Sin embargo, los tiempos habían cambiado. Las piñatas que Don Chucho hacía con tanto esmero ya no eran tan populares. En su lugar, las tiendas del centro vendían piñatas de plástico con personajes de caricaturas, hechas en masa, y mucho más baratas. Cada vez menos personas entraban a su taller, y con cada día que pasaba, Don Chucho se preguntaba cuánto tiempo más podría mantener vivo su negocio.

Una tarde de diciembre, mientras los rayos del sol teñían de dorado el taller, un grupo de niños se asomó por la ventana. Entre ellos estaban Lupita, Emiliano y Sofi, tres amigos inseparables que siempre habían admirado las piñatas de Don Chucho.

—Mira, Lupita —dijo Emiliano, señalando una estrella a medio terminar—. ¿No es hermosa?

—Sí, pero parece que nadie las compra —respondió Lupita con tristeza, observando el taller vacío.

Sofi, siempre la más inquieta, abrió la puerta con cuidado.

—¡Buenas tardes, Don Chucho!

El anciano levantó la vista de su trabajo y sonrió al ver a los niños.

—¡Buenas tardes, chamacos! Pasen, pasen.

Los niños entraron, maravillados por las piñatas que colgaban del techo. Había estrellas, burros, flores y hasta una enorme piñata de pavo real con plumas de papel brillante.

—¡Es increíble! —exclamó Lupita—. ¿Cómo puede hacer algo tan bonito?

Don Chucho rió, aunque en su risa había un dejo de tristeza.

—Con mucha práctica, mi niña. Pero parece que ya a nadie le interesa. Creo que este será mi último diciembre como piñatero.

Los niños se miraron con asombro.

—¡No puede cerrar el taller! —protestó Emiliano—. Sus piñatas son las mejores del mundo.

—Tal vez lo sean, muchacho, pero la gente prefiere las piñatas de plástico. Son más baratas y duran más.

Lupita frunció el ceño.

—Pero no tienen alma, Don Chucho. No cuentan historias como las suyas.

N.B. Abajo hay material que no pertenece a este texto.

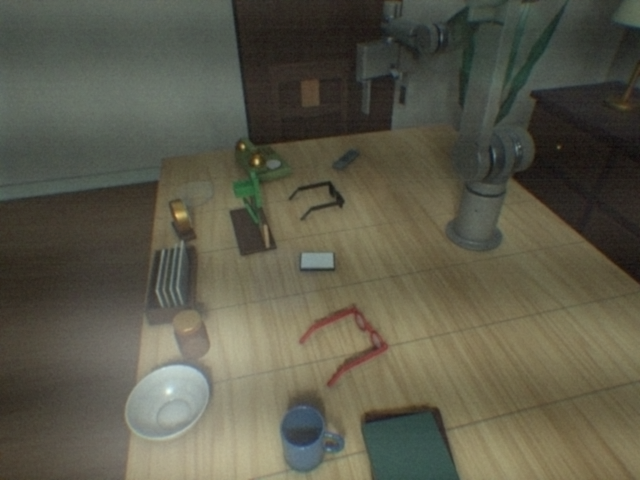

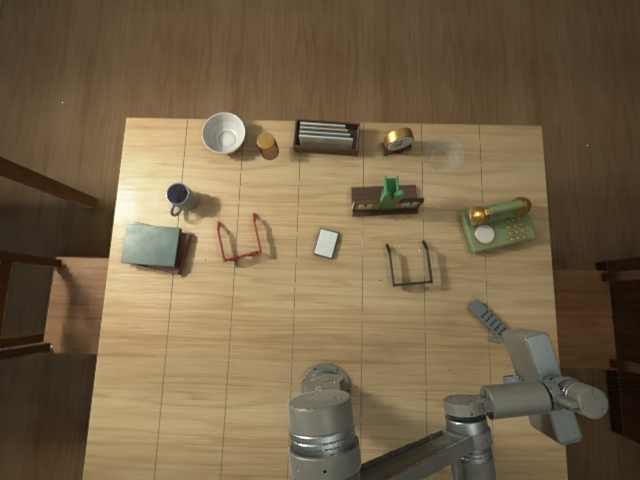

El anciano suspiró y volvió a su trabajo. Los niños se quedaron en silencio, y cuando salieron del taller, comenzaron a hablar entre ellos.

—No podemos dejar que cierre —dijo Lupita, con determinación—. Tiene que haber algo que podamos hacer.

—Podríamos comprarle una piñata, pero no creo que con eso baste —respondió Emiliano.

Sofi, que siempre tenía ideas audaces, saltó emocionada.

—¡Ya sé! Vamos a organizar una posada, pero no una cualquiera. Una posada con las piñatas de Don Chucho.

—¿Y cómo haremos eso? —preguntó Emiliano, algo escéptico.

—Invitaremos a todo el barrio —respondió Sofi—. Cantaremos villancicos, pediremos posada, y al final romperemos las piñatas de Don Chucho. Cuando todos vean lo hermosas que son, querrán comprarle.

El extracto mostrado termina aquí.